保護犬から災害救助犬に 話題の動画の舞台裏 〜殺処分ゼロの世界へ 込められた想い〜

INDEX

殺処分対象だった1匹の犬「夢之丞(ゆめのすけ)」との出会いから始まったピースワンコ・ジャパンの挑戦。「殺処分ゼロの世界」を目指し、犬たちの変化やスタッフの想い、日々の飼育やトレーニングなど、「日常」から紡ぎ出される「物語」を動画やテキストで情報発信している。特に保護犬から災害救助犬となった「夢之丞」の物語は多くの人に保護犬の存在や殺処分の現状を知ってもらうきっかけに。命の現場で命に向き合う人たちに、動画配信や情報発信における工夫や注意点を聞きました。

プロフィール写真

ピースワンコ・ジャパンについて

ピースワンコ・ジャパンは、NPO法人ピースウィンズ・ジャパンが人と犬との真の共生を目指して運営するプロジェクト。ピースウィンズ・ジャパンは、イラクの難民支援から始まり、これまでに世界34の国と地域で人道支援をおこなっている。東日本大震災以降、国内の災害支援も行う中で災害救助犬の育成に乗り出し、保護犬から救助犬の候補を見つけるために県の施設を訪れる。その際、ドリームボックスという殺処分機に入れられた犬たちは、窒息でもがき苦しんで死んでいくという事実を知ると同時に、殺処分対象の1匹の犬と出会う。その犬は、「夢之丞(ゆめのすけ)」と名付けられ、後に災害救助犬となり、国内外の現場で命を救うために活躍している。その「夢之丞」との出会いをきっかけに、2012年から捨て犬や迷い犬の保護・譲渡活動を本格化。2016年4月には広島県内の動物愛護センターで殺処分対象となった犬を引き取る大事業に乗り出した。
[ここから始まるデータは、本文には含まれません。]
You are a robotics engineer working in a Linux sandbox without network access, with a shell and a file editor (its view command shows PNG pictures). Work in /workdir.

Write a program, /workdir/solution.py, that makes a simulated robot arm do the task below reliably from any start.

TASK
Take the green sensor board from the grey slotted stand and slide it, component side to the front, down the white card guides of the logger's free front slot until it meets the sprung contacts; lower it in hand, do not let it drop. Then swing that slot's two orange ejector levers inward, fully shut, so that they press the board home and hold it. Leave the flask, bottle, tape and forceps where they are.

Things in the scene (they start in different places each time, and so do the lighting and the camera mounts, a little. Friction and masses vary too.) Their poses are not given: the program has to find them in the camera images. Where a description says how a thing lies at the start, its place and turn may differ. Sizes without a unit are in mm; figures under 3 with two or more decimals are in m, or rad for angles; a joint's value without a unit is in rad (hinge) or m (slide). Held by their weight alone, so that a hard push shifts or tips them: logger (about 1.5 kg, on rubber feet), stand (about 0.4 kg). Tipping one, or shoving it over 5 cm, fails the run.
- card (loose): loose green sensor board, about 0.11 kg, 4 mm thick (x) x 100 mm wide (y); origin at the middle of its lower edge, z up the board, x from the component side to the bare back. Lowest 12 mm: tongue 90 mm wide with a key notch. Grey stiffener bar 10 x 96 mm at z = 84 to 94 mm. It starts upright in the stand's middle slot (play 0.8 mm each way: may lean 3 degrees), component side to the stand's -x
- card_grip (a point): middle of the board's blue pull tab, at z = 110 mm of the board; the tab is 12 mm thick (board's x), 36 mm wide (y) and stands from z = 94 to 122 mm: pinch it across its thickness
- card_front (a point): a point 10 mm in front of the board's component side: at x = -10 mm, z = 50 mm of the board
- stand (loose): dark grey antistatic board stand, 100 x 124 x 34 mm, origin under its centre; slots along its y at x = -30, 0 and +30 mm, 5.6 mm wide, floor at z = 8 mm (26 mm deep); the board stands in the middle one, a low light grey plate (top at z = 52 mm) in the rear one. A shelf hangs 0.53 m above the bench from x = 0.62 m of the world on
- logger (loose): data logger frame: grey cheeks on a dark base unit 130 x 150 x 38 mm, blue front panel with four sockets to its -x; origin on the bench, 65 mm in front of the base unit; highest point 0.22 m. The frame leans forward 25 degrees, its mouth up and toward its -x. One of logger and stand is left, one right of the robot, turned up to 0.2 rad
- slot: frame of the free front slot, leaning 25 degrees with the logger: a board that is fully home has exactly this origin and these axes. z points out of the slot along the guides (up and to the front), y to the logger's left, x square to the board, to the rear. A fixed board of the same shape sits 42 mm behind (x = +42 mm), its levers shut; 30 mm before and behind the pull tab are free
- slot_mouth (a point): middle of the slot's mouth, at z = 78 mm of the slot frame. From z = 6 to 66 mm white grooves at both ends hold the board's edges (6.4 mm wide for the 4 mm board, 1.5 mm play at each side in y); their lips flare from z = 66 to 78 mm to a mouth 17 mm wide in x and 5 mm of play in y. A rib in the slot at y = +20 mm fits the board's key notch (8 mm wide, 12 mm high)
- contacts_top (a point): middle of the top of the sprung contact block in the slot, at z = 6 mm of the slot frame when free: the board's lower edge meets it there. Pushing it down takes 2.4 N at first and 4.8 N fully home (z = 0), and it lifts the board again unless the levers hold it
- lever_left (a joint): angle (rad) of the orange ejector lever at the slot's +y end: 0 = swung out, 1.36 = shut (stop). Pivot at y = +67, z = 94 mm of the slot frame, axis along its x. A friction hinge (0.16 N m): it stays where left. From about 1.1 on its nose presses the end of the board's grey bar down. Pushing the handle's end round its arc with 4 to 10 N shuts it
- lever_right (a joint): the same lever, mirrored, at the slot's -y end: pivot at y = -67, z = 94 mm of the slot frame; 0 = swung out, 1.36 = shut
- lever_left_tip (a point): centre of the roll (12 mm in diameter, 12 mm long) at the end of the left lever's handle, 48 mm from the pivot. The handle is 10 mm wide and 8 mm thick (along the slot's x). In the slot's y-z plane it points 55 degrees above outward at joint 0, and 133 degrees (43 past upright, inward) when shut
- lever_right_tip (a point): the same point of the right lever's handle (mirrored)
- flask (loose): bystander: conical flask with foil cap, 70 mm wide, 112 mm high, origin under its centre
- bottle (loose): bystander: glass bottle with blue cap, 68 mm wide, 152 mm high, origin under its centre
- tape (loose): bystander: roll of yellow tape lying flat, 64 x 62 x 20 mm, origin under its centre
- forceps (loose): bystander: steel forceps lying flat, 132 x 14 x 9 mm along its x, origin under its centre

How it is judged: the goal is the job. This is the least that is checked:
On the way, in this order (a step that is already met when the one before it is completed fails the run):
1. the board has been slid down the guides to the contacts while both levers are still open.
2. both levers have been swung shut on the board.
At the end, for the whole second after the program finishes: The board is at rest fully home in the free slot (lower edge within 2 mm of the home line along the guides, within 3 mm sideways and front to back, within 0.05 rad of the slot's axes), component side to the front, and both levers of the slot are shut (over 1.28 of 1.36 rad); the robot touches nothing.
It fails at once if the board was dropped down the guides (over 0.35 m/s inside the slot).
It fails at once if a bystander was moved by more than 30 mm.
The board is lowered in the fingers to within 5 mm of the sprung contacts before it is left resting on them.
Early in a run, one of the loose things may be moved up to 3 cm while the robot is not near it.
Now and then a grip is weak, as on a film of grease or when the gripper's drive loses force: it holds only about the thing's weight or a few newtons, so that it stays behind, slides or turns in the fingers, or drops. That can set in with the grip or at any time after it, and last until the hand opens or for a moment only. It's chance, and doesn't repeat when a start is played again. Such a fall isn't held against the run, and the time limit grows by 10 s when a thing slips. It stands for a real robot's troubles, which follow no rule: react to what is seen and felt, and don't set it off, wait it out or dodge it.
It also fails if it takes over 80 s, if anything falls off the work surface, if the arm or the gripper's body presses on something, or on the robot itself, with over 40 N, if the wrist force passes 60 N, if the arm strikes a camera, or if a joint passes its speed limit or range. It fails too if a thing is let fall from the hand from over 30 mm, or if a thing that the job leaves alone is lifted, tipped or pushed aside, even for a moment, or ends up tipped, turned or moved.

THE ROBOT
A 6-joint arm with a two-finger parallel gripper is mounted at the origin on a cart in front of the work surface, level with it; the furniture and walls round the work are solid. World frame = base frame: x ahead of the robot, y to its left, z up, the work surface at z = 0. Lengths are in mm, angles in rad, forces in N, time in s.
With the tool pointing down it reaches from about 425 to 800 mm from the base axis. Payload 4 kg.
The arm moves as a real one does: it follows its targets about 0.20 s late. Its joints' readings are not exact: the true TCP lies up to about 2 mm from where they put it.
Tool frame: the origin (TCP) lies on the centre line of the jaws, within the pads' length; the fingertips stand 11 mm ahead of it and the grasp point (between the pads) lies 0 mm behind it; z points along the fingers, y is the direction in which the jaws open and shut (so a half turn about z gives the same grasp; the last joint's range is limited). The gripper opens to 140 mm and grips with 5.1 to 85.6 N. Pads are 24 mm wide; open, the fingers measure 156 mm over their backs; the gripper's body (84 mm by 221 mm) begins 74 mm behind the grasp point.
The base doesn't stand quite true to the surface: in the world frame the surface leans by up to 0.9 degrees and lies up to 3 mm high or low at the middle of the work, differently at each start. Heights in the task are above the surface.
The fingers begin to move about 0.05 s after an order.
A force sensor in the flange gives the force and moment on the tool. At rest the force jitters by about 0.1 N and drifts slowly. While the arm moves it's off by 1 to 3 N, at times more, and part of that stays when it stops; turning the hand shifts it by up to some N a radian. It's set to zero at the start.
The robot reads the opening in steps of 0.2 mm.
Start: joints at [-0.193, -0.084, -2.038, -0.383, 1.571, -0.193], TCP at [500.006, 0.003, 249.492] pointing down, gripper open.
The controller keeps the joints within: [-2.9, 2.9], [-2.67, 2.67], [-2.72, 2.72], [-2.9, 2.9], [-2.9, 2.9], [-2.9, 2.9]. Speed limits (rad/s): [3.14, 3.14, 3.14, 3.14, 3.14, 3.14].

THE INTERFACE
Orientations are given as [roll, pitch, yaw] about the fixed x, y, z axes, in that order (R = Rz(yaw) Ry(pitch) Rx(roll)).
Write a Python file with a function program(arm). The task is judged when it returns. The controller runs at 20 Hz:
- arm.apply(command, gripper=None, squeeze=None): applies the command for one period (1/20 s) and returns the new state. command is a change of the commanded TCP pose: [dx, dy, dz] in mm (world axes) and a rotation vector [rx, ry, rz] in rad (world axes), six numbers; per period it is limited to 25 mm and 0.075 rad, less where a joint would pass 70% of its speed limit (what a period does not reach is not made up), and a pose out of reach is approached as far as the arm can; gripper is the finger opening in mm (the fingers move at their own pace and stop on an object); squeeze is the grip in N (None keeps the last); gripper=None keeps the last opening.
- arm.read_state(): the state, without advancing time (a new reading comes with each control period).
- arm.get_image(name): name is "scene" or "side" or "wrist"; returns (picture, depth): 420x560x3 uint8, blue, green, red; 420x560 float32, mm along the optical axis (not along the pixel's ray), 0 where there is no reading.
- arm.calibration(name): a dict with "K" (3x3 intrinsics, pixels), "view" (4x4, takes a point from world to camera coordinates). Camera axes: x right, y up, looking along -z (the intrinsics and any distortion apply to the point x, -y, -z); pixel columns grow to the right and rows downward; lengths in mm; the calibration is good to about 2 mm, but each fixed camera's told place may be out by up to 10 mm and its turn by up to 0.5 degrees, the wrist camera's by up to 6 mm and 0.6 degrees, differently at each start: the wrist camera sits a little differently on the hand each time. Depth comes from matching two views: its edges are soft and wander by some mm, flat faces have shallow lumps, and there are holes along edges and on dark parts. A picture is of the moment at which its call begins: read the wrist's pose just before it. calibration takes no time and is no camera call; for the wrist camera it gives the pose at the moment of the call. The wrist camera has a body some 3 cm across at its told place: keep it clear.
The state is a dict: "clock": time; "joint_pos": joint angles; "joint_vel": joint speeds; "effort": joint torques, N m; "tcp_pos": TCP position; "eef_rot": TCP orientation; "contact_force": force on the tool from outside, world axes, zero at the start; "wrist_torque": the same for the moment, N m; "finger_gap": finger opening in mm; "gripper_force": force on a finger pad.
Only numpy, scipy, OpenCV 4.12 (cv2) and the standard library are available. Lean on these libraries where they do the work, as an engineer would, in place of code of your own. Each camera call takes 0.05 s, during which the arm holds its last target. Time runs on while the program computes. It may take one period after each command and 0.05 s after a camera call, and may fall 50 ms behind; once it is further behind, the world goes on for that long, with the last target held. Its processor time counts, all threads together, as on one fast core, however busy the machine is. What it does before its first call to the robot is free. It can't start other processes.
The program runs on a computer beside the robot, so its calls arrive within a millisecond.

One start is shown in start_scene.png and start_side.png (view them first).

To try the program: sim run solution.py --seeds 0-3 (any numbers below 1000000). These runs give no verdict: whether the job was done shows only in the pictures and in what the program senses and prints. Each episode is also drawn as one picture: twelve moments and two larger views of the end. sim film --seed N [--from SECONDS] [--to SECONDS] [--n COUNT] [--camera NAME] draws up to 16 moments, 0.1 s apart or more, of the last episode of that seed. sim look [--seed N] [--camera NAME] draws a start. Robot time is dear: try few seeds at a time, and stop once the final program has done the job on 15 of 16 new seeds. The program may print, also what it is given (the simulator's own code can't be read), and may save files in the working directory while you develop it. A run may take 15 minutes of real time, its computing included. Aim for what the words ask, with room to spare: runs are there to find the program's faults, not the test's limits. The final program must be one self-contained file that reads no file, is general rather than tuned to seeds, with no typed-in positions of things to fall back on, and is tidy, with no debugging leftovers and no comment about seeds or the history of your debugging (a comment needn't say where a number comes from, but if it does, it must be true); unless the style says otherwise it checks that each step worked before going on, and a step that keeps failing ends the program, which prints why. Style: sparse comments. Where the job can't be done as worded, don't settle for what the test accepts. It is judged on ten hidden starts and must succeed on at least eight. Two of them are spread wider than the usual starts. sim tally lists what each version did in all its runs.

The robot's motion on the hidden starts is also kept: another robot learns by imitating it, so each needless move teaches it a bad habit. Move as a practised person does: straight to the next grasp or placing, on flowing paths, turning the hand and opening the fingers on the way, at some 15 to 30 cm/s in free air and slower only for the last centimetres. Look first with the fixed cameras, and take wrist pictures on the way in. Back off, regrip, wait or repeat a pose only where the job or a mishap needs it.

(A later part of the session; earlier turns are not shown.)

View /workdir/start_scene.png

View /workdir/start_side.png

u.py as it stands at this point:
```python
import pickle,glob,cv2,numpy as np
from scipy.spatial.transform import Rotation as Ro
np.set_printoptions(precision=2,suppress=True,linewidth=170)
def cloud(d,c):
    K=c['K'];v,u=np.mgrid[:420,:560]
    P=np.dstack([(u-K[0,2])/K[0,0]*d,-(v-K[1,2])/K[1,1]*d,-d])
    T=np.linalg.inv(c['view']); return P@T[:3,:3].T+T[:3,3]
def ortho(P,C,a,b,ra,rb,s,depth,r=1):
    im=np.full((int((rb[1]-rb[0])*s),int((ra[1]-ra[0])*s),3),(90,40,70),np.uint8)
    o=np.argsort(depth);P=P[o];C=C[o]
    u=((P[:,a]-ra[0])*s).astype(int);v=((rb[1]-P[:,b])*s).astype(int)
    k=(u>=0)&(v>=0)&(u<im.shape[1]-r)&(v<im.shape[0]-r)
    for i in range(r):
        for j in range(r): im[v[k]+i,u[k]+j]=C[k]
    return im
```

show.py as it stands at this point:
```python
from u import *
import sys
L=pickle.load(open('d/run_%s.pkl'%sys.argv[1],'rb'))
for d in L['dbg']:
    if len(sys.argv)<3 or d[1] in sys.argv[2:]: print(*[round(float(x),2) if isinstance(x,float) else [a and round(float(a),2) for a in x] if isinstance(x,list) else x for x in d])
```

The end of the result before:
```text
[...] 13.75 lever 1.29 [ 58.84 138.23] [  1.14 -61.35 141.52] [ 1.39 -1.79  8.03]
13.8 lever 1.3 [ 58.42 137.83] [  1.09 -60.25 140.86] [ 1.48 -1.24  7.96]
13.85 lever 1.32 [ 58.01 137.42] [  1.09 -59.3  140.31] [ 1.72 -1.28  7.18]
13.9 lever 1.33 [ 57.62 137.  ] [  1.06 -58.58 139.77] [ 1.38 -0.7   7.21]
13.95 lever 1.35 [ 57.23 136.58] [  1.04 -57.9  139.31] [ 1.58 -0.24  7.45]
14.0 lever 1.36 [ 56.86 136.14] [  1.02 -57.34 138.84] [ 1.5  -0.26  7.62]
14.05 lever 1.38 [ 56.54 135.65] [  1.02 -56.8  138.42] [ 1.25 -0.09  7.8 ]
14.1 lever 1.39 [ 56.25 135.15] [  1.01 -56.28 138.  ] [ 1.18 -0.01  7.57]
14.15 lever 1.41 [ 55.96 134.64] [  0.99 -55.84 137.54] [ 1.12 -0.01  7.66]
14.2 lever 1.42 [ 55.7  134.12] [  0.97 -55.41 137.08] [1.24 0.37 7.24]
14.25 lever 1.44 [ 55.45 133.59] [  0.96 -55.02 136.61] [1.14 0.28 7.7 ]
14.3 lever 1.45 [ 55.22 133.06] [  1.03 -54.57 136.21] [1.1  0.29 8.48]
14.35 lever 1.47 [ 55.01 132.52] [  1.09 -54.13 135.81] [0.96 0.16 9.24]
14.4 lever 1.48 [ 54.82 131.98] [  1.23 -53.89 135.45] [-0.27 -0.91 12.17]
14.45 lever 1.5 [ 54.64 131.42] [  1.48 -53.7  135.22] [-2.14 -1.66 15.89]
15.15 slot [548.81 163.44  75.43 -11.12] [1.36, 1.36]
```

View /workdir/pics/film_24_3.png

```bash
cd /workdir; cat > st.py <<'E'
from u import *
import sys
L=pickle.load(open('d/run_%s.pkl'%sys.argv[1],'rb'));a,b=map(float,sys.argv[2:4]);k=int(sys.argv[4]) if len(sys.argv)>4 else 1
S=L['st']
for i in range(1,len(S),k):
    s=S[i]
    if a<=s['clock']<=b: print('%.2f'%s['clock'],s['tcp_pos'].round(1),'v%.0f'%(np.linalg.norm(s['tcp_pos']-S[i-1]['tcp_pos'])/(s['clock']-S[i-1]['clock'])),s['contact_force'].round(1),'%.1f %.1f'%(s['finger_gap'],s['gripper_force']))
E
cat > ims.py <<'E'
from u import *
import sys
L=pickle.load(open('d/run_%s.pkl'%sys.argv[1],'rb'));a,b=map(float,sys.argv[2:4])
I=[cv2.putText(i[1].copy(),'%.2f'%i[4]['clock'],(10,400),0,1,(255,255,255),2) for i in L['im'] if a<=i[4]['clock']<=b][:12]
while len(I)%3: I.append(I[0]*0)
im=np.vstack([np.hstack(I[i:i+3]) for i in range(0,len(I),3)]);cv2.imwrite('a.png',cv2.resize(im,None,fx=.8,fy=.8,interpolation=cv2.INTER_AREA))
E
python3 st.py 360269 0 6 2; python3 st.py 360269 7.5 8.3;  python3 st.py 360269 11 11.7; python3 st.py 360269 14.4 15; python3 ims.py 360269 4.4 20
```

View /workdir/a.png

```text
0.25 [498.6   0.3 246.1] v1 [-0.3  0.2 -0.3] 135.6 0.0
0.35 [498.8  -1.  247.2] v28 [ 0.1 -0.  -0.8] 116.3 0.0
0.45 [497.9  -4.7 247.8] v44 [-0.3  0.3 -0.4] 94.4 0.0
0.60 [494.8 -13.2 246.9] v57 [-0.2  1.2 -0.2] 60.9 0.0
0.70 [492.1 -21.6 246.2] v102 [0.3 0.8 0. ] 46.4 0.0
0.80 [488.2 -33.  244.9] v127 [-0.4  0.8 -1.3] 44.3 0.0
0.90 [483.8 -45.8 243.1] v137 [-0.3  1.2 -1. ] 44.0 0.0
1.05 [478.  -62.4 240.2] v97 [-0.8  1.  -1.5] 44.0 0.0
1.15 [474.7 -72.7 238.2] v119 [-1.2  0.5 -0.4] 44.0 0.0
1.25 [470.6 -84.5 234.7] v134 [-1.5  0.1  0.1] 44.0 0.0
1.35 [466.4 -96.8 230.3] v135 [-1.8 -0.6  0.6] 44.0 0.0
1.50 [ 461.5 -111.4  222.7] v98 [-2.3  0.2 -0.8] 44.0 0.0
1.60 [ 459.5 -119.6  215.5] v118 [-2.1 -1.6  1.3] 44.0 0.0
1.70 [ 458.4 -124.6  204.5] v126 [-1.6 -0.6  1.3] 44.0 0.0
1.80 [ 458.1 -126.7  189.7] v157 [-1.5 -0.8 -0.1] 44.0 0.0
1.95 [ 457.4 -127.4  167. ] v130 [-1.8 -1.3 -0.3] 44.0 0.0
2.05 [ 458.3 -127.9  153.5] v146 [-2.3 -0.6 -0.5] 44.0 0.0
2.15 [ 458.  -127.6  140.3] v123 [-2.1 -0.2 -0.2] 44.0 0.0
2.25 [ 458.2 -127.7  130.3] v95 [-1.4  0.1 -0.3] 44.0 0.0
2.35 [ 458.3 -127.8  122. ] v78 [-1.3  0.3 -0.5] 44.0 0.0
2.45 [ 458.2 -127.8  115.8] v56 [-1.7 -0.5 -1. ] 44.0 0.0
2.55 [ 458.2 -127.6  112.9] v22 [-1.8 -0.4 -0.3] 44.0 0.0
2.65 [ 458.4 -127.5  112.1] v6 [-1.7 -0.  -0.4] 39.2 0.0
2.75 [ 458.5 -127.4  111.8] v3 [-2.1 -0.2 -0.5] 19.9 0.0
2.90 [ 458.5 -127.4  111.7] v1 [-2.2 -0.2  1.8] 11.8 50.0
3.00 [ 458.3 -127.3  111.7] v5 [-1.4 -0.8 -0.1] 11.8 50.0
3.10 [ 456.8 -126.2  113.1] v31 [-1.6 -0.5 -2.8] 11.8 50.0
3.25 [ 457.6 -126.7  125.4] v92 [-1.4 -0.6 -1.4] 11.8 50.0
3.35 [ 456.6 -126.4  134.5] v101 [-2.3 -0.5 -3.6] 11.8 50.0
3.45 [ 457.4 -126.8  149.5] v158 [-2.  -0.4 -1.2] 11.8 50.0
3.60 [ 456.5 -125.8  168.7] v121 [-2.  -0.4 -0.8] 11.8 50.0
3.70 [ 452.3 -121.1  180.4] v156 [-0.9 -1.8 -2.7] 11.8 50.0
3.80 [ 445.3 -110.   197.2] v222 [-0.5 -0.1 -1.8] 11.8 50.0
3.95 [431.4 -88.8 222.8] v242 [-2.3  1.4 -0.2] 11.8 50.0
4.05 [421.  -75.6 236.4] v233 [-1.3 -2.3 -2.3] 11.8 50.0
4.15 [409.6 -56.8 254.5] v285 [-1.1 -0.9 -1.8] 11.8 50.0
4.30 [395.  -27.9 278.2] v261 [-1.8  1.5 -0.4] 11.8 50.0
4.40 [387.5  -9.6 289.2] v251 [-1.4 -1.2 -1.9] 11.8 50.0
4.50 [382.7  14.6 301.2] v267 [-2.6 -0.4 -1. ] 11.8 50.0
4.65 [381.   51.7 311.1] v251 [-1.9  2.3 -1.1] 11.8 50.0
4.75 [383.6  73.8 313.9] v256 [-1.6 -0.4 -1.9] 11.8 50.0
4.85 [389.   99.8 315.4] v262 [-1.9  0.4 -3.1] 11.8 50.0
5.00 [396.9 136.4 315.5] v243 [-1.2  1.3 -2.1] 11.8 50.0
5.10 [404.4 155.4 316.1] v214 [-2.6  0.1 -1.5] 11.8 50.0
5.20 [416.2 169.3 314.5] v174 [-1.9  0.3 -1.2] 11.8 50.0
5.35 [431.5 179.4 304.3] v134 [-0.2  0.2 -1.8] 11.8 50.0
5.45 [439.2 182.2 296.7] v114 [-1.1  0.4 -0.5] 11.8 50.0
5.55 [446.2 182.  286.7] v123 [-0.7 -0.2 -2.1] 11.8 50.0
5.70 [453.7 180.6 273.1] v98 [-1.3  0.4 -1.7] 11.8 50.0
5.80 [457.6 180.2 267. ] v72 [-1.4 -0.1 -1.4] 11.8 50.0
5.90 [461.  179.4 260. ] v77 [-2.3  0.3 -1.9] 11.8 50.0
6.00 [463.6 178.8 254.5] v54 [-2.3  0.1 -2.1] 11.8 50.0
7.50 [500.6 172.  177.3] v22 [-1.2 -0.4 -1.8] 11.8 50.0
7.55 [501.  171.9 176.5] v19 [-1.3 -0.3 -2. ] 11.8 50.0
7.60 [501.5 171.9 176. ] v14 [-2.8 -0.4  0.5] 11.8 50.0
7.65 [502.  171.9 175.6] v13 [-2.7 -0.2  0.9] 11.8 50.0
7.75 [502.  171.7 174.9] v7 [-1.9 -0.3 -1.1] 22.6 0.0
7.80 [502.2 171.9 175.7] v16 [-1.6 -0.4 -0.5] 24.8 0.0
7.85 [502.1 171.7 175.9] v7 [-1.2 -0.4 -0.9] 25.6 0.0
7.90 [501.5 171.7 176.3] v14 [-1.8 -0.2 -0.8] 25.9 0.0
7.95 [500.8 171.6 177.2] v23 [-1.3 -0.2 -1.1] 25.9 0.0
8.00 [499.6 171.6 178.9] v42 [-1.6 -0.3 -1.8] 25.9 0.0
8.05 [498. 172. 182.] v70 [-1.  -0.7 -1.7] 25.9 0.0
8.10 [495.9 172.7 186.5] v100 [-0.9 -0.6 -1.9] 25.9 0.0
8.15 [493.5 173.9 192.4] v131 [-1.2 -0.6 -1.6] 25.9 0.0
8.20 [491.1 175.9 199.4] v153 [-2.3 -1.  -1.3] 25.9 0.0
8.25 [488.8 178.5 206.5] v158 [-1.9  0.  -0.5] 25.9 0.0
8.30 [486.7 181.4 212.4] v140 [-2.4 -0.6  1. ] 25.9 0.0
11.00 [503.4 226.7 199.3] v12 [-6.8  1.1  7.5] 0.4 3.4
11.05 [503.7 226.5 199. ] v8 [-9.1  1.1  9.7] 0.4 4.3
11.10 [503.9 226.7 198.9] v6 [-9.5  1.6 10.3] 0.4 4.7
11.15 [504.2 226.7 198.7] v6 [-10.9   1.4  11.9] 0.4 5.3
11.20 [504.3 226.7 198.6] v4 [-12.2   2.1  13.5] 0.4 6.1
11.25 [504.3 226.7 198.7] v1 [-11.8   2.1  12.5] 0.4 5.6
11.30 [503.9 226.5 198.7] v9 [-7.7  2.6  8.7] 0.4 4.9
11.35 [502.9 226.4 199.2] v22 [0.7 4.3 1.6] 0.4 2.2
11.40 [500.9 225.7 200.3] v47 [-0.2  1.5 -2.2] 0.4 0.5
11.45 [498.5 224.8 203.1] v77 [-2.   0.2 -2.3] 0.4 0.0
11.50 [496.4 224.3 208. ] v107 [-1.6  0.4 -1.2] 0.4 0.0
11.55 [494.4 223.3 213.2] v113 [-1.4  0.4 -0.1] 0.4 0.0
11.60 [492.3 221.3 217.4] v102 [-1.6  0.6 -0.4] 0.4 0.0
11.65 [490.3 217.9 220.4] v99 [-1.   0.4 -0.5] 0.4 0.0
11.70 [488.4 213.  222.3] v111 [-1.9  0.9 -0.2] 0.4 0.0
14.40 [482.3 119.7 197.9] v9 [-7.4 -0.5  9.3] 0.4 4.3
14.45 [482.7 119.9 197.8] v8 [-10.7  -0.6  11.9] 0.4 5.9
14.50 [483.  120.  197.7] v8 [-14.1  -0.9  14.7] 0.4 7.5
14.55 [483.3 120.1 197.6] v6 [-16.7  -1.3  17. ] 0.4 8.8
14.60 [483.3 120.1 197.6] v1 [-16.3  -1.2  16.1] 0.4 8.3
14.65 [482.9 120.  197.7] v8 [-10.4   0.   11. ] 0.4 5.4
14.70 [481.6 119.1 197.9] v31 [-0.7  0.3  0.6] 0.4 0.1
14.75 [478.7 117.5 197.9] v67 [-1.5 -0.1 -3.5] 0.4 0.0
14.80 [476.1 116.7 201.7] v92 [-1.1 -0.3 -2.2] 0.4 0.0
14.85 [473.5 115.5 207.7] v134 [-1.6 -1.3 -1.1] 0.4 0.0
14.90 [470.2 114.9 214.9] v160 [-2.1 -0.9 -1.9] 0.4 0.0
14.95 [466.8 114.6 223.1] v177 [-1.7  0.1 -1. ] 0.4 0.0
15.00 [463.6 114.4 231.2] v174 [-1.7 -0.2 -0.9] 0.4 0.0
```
「殺処分ゼロ」の記録は2016年4月以降、1960日を更新している。

「犬の殺処分ゼロ」を目指して

編集部(以下、−−) ケージの中で体を丸め、震えながら殺処分を待つ小さな子犬。この殺処分対象の子犬が、後に災害救助犬となる「夢之丞(ゆめのすけ)の物語」を皆さんは知っていますか?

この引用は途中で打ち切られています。